Feb 28, 2022· 12 min

How to Use a Weather API

Tomorrow.io's weather API offers over 80 data layers including weather parameters like snow, ice, and rain.

Most people think of weather applications as simple reporting tools to tell them the temperature and conditions for their local area. While this is true for most individuals, businesses can leverage the power of a weather API for far more benefits to protect their assets and keep employees safe. These benefits can also help individuals and your local community to give them insights into weather patterns. Overall, a weather API has numerous benefits that help keep people safe and give them (and businesses) lead time to better prepare for severe conditions. 

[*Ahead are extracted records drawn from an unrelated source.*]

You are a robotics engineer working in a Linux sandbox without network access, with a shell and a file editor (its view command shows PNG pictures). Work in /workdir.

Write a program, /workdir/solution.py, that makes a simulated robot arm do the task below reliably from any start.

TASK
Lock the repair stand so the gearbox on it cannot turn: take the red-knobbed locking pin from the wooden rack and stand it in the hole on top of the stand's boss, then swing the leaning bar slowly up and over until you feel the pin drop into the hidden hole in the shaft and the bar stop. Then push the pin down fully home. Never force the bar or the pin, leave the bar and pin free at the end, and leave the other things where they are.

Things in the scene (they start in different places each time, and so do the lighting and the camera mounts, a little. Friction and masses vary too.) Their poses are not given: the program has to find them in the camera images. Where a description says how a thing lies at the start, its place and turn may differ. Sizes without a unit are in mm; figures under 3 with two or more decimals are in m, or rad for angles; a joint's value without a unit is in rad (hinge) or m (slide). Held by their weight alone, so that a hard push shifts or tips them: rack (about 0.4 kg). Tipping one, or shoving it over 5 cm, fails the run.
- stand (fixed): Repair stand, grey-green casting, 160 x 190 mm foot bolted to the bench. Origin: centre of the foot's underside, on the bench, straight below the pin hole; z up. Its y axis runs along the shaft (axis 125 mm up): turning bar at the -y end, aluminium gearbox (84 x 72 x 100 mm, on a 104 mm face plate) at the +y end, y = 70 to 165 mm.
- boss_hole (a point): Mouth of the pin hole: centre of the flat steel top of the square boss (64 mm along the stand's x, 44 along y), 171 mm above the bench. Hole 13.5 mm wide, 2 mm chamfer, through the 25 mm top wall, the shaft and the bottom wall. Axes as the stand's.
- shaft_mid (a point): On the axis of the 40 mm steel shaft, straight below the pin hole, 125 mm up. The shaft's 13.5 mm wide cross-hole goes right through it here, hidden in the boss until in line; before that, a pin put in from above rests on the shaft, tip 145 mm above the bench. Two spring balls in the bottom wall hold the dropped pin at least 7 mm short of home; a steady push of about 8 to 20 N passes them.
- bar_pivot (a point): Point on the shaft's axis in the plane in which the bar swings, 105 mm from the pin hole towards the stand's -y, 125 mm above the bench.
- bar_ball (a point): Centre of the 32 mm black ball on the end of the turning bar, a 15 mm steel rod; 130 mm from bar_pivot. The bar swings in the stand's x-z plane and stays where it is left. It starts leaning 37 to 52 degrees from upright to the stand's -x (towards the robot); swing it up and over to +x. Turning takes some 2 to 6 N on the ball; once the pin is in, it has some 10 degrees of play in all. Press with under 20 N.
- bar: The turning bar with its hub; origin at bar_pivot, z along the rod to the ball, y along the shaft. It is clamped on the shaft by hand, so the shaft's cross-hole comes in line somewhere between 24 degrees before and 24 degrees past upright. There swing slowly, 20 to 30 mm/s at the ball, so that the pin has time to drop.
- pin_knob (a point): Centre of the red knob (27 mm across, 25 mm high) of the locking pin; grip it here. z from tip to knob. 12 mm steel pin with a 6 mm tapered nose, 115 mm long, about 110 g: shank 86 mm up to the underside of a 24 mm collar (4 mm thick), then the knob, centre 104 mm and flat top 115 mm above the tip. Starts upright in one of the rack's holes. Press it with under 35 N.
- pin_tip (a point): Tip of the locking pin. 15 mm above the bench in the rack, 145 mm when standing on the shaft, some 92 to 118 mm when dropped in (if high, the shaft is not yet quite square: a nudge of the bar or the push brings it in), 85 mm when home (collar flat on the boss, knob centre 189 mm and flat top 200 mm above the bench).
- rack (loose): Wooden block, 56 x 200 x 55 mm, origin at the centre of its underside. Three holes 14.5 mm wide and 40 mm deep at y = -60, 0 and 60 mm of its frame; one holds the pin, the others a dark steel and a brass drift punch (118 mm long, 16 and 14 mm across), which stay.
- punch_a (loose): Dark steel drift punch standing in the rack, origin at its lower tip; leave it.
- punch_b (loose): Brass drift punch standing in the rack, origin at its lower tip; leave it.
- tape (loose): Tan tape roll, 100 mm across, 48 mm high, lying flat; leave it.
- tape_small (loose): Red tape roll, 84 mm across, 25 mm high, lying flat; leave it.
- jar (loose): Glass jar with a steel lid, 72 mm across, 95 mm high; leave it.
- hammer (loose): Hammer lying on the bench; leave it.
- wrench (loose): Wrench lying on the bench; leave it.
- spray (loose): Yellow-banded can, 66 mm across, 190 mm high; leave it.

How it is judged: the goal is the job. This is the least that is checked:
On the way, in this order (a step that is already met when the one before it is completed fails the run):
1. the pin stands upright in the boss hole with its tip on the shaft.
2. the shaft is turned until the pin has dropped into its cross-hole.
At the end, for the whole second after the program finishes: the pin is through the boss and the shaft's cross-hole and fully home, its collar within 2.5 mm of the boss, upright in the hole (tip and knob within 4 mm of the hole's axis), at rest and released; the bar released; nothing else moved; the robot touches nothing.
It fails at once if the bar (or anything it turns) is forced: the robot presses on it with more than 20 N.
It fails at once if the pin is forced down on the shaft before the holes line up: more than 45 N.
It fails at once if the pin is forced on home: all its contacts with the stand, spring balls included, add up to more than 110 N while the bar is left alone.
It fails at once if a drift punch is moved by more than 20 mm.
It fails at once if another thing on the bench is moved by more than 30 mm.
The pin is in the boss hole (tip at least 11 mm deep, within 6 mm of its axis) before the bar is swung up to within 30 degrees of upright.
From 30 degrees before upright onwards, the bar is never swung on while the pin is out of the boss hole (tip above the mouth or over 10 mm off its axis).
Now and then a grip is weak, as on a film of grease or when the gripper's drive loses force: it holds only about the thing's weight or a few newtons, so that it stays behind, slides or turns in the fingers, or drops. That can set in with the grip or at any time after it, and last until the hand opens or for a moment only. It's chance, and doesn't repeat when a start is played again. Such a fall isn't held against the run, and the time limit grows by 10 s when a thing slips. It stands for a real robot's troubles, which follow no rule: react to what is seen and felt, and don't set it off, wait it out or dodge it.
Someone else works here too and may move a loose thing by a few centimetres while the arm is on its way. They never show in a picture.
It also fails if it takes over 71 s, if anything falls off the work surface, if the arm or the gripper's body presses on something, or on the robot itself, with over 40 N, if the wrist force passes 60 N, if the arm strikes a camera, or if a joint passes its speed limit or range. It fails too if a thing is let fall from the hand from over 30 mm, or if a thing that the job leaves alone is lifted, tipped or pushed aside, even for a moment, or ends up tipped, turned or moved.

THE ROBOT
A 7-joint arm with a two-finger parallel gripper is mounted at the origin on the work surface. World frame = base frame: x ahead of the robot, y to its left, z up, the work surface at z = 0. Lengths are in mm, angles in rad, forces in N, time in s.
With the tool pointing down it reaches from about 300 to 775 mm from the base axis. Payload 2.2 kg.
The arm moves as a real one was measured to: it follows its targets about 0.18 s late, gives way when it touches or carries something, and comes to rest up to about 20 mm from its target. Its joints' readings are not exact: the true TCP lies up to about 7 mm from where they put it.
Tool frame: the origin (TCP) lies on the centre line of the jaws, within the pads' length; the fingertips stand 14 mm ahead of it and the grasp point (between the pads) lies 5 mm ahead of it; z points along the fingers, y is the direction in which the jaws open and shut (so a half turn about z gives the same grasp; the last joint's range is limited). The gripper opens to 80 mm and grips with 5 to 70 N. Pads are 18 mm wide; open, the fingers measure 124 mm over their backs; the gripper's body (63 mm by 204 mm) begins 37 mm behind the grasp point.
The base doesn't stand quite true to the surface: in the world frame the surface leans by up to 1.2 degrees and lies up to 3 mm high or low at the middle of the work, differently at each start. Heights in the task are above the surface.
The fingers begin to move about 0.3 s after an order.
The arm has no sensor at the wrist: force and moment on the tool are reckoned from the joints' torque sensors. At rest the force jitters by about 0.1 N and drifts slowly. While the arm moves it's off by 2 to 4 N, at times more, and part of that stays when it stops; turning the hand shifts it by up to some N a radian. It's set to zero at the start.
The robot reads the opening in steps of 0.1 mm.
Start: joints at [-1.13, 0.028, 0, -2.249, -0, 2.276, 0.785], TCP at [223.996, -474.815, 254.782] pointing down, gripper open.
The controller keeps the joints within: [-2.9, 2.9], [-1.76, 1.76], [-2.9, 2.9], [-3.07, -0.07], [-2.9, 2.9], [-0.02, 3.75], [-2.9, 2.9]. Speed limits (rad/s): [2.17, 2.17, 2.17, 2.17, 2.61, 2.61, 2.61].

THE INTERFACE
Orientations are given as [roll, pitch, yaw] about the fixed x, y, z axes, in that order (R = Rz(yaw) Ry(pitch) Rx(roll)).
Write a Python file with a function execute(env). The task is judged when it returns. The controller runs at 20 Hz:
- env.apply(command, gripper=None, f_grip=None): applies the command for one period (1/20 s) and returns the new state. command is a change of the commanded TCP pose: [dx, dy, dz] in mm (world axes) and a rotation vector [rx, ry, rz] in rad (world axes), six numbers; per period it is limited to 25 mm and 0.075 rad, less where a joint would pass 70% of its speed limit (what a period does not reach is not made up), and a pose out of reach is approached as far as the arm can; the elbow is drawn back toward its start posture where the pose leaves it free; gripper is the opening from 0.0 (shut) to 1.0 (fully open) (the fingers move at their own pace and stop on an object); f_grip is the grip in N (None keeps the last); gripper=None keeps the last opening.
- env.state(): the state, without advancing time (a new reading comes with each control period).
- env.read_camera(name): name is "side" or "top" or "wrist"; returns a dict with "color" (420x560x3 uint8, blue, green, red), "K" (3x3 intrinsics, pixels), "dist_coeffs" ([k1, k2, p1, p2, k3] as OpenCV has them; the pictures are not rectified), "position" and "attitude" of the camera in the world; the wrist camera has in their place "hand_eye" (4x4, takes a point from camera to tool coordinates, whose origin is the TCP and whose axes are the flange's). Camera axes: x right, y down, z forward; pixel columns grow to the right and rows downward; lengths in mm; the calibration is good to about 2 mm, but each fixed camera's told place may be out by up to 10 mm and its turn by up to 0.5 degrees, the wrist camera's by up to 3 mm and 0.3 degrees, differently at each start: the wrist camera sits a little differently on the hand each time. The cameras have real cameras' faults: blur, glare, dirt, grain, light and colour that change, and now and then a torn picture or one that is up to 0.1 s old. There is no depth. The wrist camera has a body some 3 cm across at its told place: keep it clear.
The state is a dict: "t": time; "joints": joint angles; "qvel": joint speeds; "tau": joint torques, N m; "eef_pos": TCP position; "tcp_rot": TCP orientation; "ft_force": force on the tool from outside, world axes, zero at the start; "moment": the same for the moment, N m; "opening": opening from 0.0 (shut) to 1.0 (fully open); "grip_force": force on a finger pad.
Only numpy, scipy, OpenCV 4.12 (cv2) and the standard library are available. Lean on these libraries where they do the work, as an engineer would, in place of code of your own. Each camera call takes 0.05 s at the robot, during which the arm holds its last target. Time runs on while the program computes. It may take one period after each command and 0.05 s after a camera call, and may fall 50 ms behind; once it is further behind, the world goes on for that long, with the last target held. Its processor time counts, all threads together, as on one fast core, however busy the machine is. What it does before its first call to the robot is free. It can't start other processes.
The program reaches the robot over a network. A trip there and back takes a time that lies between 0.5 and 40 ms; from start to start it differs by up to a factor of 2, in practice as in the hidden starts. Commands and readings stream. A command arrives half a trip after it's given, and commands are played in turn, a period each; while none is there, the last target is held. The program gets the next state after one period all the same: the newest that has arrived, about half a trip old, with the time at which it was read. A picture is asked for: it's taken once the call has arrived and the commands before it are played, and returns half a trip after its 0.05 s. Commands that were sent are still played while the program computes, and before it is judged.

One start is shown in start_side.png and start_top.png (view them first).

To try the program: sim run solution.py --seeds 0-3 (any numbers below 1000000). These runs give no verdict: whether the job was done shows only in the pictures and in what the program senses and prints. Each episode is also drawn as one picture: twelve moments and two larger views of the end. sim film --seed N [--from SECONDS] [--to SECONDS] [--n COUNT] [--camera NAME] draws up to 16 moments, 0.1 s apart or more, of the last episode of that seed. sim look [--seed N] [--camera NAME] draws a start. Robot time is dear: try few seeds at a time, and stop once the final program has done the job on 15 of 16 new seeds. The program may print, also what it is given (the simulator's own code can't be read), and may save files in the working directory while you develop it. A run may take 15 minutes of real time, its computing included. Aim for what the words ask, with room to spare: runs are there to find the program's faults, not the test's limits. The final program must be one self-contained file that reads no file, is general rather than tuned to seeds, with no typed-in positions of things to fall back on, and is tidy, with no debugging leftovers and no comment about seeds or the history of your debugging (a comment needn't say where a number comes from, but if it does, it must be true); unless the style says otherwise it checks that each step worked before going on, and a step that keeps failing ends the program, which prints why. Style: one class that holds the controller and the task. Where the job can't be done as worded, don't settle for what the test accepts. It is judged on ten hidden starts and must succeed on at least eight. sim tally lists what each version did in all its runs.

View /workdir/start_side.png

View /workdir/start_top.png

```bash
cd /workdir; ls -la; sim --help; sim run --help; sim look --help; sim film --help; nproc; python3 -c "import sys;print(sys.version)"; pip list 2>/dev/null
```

What Can a Weather API Do for You?

The type of weather data beneficial to your community depends on your location. Wildfire data might not be beneficial for someone in a tropical environment, but tracking floods and heavy rains would be something beneficial for people in tropical environments and flood zones. In most cases, tracking weather data and making predictions can help the community as a whole, but weather APIs also have some enterprise benefits that could be used for business purposes only.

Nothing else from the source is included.